Culture, and the attitudes of men are another obstacle women face in their battle to establish their rights. In Badakhshan, all women must seek the permission of their husband before seeing a doctor while some men will not allow their wives to see a doctor under any circumstances.
In a country where four out of every five women are illiterate, the need to educate is perhaps the most pressing of all. Significant achievements have been made, but in the more violent southern and eastern provinces, the policy is under serious threat.
As Taliban insurgents and other conservative forces have strengthened over the past two years, schools have been burned down, female teachers killed and the parents of thousands of children terrorised into keeping them out of school.
This is a scream to the international community to say, ‘look how much we are suffering and no one is here to help us’.

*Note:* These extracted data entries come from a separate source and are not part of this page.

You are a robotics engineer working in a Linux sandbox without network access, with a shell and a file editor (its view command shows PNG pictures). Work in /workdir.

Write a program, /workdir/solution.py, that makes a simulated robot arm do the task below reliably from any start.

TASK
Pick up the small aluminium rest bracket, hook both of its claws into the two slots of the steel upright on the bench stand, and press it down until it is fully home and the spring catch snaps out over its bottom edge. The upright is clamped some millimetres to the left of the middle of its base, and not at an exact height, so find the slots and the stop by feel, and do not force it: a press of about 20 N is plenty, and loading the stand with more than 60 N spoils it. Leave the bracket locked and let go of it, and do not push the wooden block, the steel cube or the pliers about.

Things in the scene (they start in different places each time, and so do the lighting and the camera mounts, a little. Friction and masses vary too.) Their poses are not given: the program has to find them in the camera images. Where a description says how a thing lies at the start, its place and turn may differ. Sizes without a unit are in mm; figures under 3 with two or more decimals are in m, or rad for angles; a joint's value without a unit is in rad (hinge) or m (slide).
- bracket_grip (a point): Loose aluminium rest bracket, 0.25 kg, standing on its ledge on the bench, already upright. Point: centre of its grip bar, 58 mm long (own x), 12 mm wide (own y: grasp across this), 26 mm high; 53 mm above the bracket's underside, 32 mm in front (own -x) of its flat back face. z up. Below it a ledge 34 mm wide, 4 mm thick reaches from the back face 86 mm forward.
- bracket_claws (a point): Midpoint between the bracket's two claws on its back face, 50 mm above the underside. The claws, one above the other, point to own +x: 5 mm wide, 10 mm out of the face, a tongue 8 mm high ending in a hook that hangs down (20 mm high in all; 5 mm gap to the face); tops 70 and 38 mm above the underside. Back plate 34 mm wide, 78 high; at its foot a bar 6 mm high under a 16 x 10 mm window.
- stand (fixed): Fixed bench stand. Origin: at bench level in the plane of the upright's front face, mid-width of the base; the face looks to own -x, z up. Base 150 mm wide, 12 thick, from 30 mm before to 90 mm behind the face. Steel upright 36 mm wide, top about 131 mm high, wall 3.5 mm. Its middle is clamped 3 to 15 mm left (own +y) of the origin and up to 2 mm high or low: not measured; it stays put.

Horia Mossadeq, Afghan women’s rights activist
It is not just the militants that leave women and girls cowering at home. Rates of domestic violence continue to rise in a country traumatised by decades of conflict. Early marriage remains common and honour killings continue largely unchecked while self-immolation remains the last refuge of the desperate.
To borrow the words of Horia Mossadeq, this film is “a scream to the international community to say, ‘look how much we are suffering and no one is here to help us’.”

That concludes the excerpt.